La versione Kurzheck del 906 rinunciava all'estensione posteriore della Langheck in favore di una coda troncata, che riduceva peso e momento di inerzia a scapito della velocità massima. Su un layout come quello di Sebring, dove le staccate erano frequenti, questa scelta pagava in agilità. Minichamps riproduce la coda tronca con la stessa attenzione dedicata alle versioni allungate, mantenendo proporzioni corrette e superfici pulite.

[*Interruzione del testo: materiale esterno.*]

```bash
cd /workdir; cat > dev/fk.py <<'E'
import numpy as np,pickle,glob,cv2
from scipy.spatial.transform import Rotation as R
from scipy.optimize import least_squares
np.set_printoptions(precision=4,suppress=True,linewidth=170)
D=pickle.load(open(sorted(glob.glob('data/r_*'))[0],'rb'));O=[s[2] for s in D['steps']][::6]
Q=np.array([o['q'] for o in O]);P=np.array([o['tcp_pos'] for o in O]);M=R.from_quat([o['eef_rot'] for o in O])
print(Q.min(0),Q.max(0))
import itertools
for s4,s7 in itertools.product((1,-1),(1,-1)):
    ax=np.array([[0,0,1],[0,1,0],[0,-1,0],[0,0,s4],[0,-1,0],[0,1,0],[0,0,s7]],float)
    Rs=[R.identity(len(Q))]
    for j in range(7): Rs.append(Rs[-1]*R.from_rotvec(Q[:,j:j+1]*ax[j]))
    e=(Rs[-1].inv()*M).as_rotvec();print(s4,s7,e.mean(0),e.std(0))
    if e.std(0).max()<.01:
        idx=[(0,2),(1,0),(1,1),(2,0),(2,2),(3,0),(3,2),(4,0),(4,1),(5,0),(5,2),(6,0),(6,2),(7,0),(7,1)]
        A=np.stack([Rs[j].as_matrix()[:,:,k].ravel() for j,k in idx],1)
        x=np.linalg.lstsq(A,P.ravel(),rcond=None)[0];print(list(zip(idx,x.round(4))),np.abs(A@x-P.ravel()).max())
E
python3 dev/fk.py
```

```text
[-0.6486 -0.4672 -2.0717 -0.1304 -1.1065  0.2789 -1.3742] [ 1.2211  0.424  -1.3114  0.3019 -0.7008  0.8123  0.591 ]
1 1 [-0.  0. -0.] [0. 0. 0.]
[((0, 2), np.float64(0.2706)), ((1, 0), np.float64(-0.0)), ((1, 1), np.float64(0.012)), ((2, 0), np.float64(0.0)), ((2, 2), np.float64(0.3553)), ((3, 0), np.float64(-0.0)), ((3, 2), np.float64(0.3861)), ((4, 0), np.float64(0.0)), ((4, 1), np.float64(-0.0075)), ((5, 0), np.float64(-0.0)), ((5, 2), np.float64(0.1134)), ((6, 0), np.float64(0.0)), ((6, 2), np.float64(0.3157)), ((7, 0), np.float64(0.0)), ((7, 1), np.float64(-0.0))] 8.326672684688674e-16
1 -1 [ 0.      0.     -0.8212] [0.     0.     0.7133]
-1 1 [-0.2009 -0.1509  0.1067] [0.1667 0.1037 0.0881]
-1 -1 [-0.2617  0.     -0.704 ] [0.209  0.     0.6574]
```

Finiture Minichamps sul corpo vettura K

Le portiere a compasso restano identiche nella meccanica alla versione da Le Mans, ma la carrozzeria più corta cambia visivamente il profilo laterale del modellino. Le cerniere metalliche tengono l'apertura senza cedimenti, e l'abitacolo, semplificato come su ogni 906, mostra sedile a guscio e strumentazione essenziale. La livrea di questo esemplare, con il numero 49, distingue la scheda gara di Sebring da quella europea.

Jo Siffert e il 906 privato alla 12 Ore di Sebring 1966

Un pilota poliedrico al volante Porsche

Jo Siffert, svizzero, correva in questi anni sia in Formula 1 che nell'endurance, costruendo una reputazione di versatilità che lo avrebbe portato a legare il proprio nome ai prototipi Porsche più importanti degli anni successivi. Sebring, con il suo asfalto irregolare e le curve serrate, era una gara che premiava proprio i piloti capaci di adattare rapidamente lo stile di guida, qualità che Siffert avrebbe dimostrato per tutta la carriera.

Il 906 di Vogele e Siffert correva in un campo di gara dove le Sport Porsche affiancavano prototipi più grandi e potenti: la sfida non era la velocità pura, ma la costanza su un tracciato che metteva a dura prova meccanica e piloti.

Coda corta o coda lunga: due letture dello stesso prototipo

Confrontare in vetrina un 906K come questo con una versione Langheck racconta meglio di qualsiasi scheda tecnica come lo stesso progetto potesse trasformarsi per adattarsi al circuito.

Scegliere tra le due carrozzerie in collezione

Chi possiede già una versione Langheck trova in questo 906K un naturale completamento tematico, non una ripetizione: stesso pianale, stesso motore boxer, ma una lettura aerodinamica opposta. Alla scala 1:18 le differenze di lunghezza tra le due code diventano immediatamente leggibili anche a distanza, rendendo l'accostamento particolarmente efficace su uno scaffale dedicato all'endurance Porsche di metà anni Sessanta.